The plan was simple enough: everyone would stay together with the soldiers taking the lead. There were enough stored night vision goggles for everyone so they could make their way through the complex without having to turn the lights on. Harrison and Tori were the only ones never to have experienced using them—given that the level of technology was akin to witchcraft—so Hendricks had to spend half an hour in the darkened warehouse training and getting them used to wearing the top-heavy goggles which caused a cramp in the back of the neck for everyone not accustomed to the unnatural weight.
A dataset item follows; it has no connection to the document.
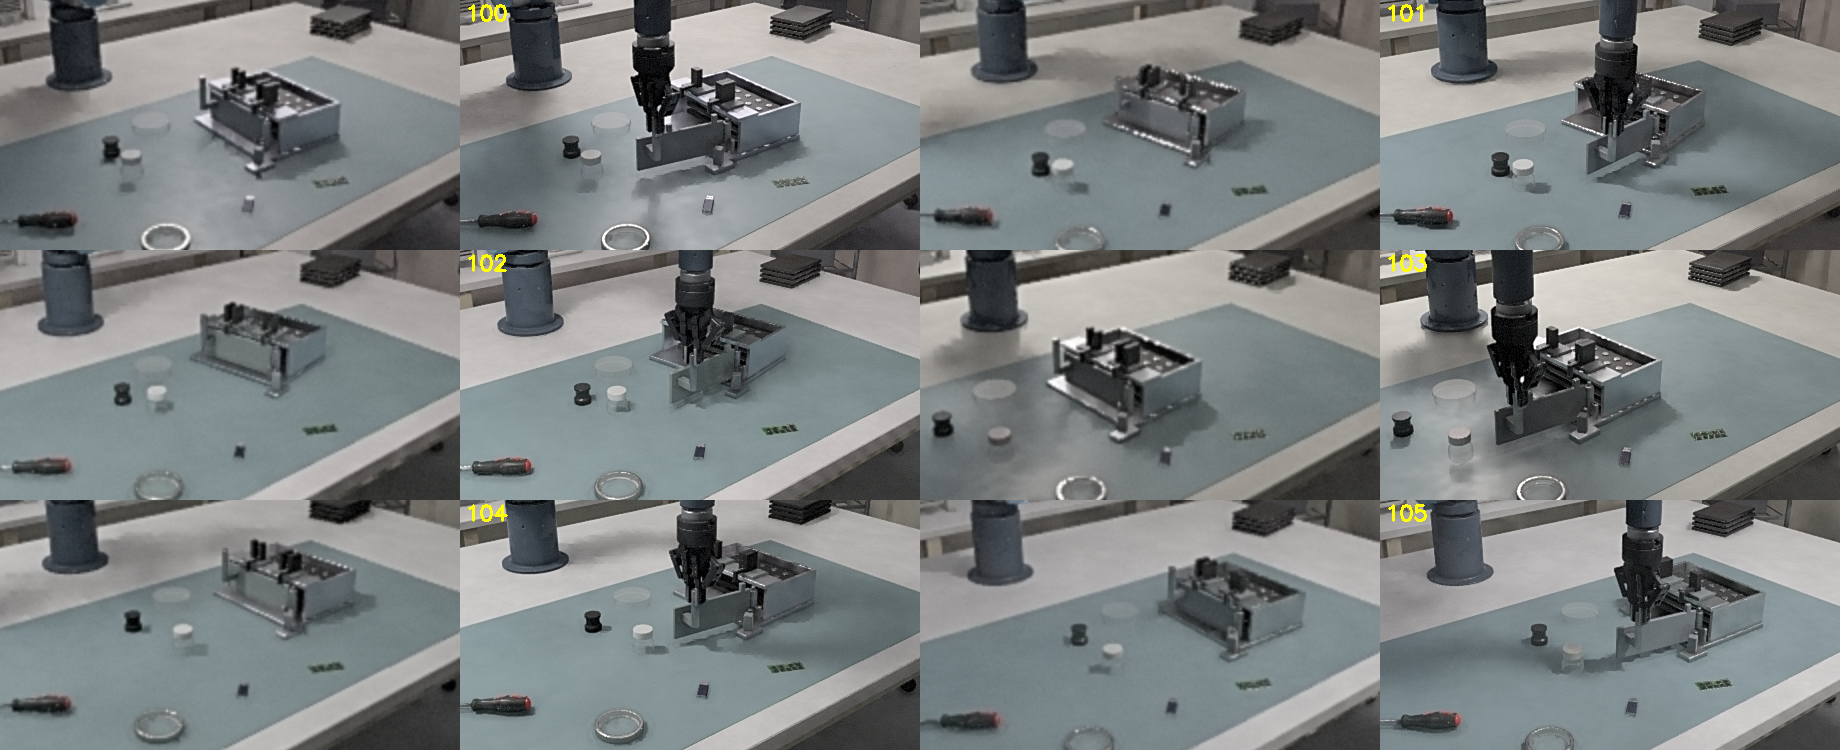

Annie would direct them through the complex, guiding them to groups of survivors who they would dispose of using suppressed weapons.
Once they reached the entrance, they would assess the situation and work out a plan to escape.
Harrison, using the now-operational radio Weber had set up at Three Hills, had talked to his people. The novelty and wonder of using what he considered a magical device made everyone smile at his child-like amazement when the voice of Travis, the Elder, spoke to him. After learning there was no need to shout to be heard, Harrison was relieved that his people were safe, and his absence hadn’t caused too great a problem. Hendricks updated Weber on their plans and after a three-way conversation between the groups it was decided that Weber would stay at the Hills to help protect them from anything Tanaka might do until Harrison returned.
The only activity Annie had picked up was at the entrance to The Source. A recharged drone was positioned in a tree overlooking the area and watched silently as Tanaka’s men continued to build a barricade of felled logs across the entrance. No one was entering the cave and they all were industriously strengthening and raising the wall.